CHAPTER ONE
INTRODUCTION
- Missing people
Dealing with and administering estates of or involving a missing person is not something that many trusts and estates practitioners will be familiar with. Aside from a handful of people, many will never think about missing people beyond the occasional news report, or the sensationalist books and television documentaries about public figures who have disappeared (e.g. Lord Lucan,[1] Richey Edwards of the Manic Street Preachers, and Grand Duchess Anastasia Romanov). Whilst the concept of a “missing person” may seem an unusual one to most, sadly people go missing, or cannot be traced, more than one would think. According to the statistics of the charity Missing People, in the United Kingdom there are nearly 350,000 reported missing incidents every year, over 170,000 people are reported missing every year, and someone is reported missing every 90 seconds.[2] Despite globalism, the advent of the internet and social media and increased monitoring of individuals, it is sadly still often impossible, or – as will be discussed – impractical, to trace individuals.
- Development of the law
In the 1700s and 1800s, the Courts of England and Wales were often called upon to deal with the estates of missing people. During this period, it was not uncommon for individuals, sometimes accompanied by their families, to leave England and Wales (as well as other parts of the United Kingdom) to take up posts in the colonies, dominions, mandates, protectorates, and other territories ruled or administered by the United Kingdom and its predecessor states. Similarly, the British Army and the East India Company would send those within its employ all over the world. A further category of person who would travel the world during this time were simply those doing so for personal reasons, such as tourism, leisure, exploration, adventure, or even in pursuit of riches. If any of these individuals failed to return, they would leave behind estates which required administration and create estates with missing beneficiaries. Those interested in such estates – in most cases, personal representatives or creditors – called on the Courts of Chancery, and subsequently the Chancery Division of the High Court, to seek directions.

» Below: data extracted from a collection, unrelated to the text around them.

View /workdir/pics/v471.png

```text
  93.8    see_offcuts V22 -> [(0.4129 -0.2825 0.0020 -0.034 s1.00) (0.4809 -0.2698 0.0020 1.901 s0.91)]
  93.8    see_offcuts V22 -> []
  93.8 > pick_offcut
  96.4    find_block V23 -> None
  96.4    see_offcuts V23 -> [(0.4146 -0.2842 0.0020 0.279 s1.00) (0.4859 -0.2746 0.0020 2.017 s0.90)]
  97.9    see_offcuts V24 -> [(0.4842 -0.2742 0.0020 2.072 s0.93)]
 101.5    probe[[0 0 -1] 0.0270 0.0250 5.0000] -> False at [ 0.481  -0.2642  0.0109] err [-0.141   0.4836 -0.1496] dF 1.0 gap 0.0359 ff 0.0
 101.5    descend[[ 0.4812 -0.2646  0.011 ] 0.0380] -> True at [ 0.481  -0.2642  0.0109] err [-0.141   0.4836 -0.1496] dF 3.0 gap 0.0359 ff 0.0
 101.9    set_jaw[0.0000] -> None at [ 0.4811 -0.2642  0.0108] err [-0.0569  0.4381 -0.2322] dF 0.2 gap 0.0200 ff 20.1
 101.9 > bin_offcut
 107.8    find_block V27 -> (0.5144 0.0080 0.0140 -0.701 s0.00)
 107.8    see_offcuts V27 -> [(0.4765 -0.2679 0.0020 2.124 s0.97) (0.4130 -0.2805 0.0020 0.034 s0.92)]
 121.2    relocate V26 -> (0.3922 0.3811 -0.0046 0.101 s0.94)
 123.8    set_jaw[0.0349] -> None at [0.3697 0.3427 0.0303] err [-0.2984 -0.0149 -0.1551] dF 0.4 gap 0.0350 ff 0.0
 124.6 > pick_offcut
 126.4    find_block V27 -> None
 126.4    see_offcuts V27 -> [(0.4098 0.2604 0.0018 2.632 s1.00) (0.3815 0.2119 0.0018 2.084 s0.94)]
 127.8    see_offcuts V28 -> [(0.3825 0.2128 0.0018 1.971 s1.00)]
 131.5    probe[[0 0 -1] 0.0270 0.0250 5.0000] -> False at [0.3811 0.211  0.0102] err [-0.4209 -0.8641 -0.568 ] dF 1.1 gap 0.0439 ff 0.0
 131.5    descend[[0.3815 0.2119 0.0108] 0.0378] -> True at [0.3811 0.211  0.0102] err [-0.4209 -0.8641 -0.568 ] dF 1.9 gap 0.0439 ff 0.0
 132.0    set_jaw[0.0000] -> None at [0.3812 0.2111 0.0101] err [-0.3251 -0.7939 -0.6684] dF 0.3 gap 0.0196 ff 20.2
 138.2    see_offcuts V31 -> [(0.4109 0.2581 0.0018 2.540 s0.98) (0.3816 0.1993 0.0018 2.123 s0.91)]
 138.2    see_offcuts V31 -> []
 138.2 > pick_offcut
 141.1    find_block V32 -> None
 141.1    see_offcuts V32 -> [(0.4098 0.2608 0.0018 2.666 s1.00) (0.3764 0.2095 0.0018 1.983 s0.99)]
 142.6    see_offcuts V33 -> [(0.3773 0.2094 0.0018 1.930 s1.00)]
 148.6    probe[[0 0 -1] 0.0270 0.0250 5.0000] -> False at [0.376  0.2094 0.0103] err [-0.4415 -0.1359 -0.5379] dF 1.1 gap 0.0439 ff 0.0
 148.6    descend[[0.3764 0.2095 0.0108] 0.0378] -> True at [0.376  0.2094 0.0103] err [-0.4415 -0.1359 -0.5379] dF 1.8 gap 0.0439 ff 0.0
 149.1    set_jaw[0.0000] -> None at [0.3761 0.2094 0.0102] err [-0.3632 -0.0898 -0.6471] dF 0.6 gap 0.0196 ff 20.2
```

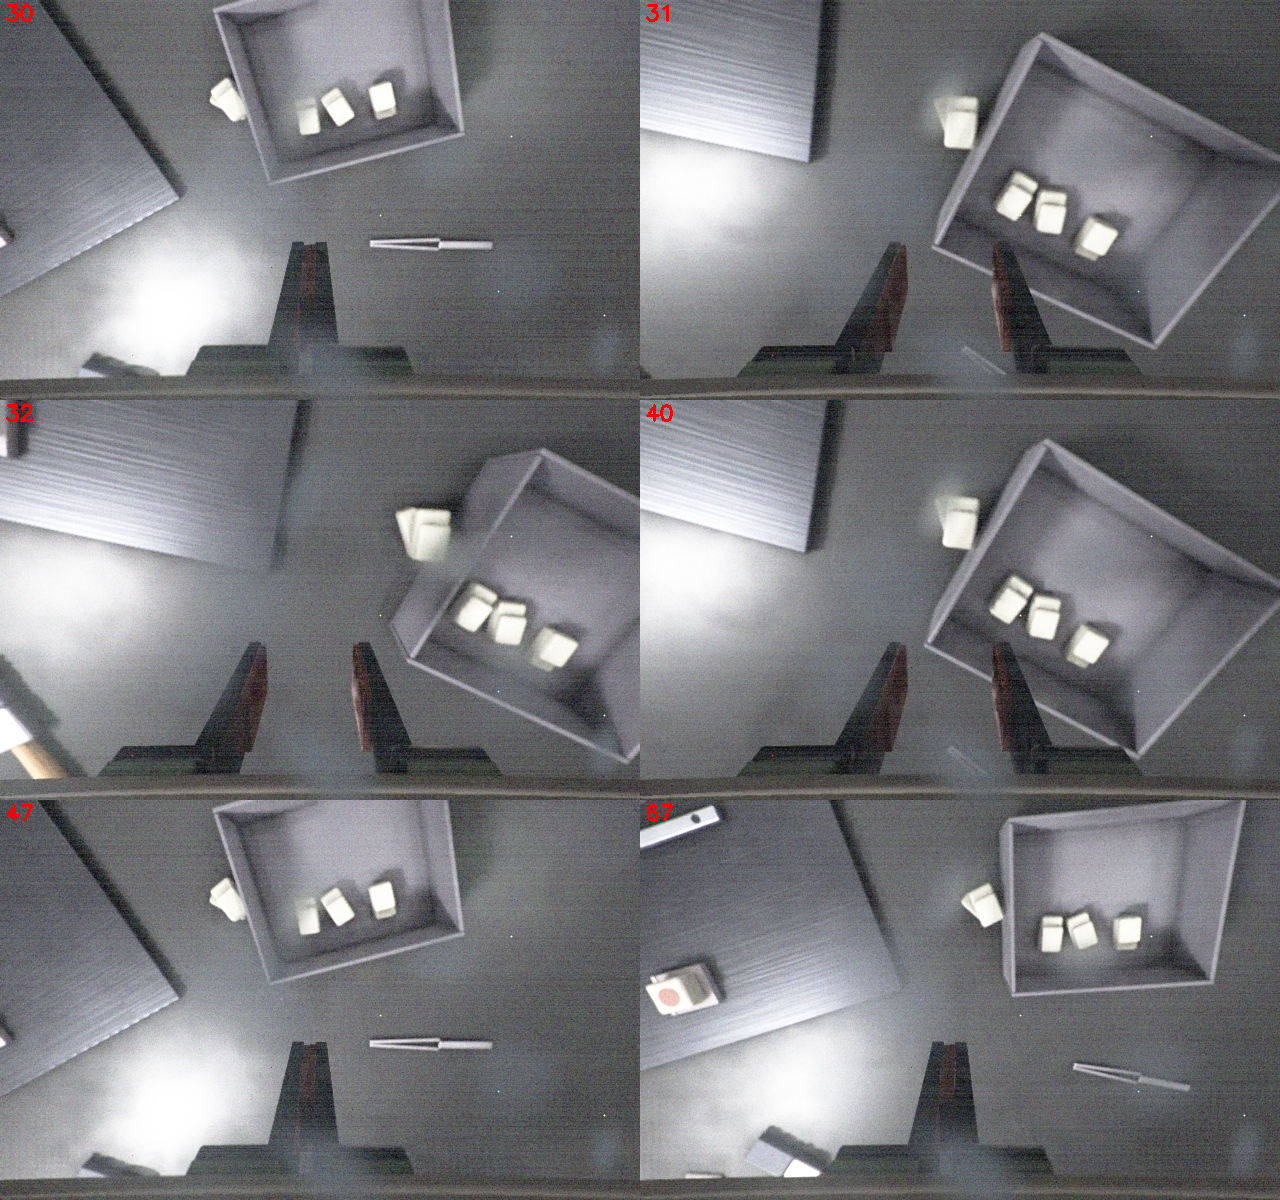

A line of authorities emerged in the 1800s with two distinct functions: (i) to raise a presumption of death; and (ii) to permit personal representatives to distribute the estate on the basis a beneficiary had died at some prior point.[3] Parliament has now intervened. The enactment of the Presumption of Death Act 2013 (“PDA 2013”) has, for the most part, replaced the common law presumption of death principles and it is no longer possible to apply for a declaration of presumed death under legislation enacted prior to the PDA 2013 if that declaration can be made pursuant to the PDA 2013. The PDA 2013 has also diminished the scope of what became known as the “Benjamin Order” for missing beneficiaries. The introduction of the Guardianship (Missing Persons) Act 2017 (“G(MP)A 2017”) has provided a further framework to enable a guardian to manage the property and financial affairs of a missing person.
Nevertheless, the statutory framework and the common law remains uncharted territory to many, and the guidance from practitioner texts and case law is understandably limited. However, when a person goes missing or cannot be traced, there will come a time when their estate and the estates of which they are beneficiaries must be managed and/or administered.
- This Book
In the following chapters, this book will consider the implications of missing or untraceable people and the resolution of those implications in the context of estates, probate, and inheritance.
There are two types of cases addressed in this book. The first regards the estate of the missing person. This first type of case has readily obvious difficulties. There will usually be a house, bank accounts, and other assets in their name, and something needs to be done to manage or administer those assets. The second type of case regards the estates of others in which the missing person has an interest. The second type of cases usually, but not always, involves personal representatives who are unsure how to deal with the interest of a missing beneficiary and who, if anyone, should take it in their place.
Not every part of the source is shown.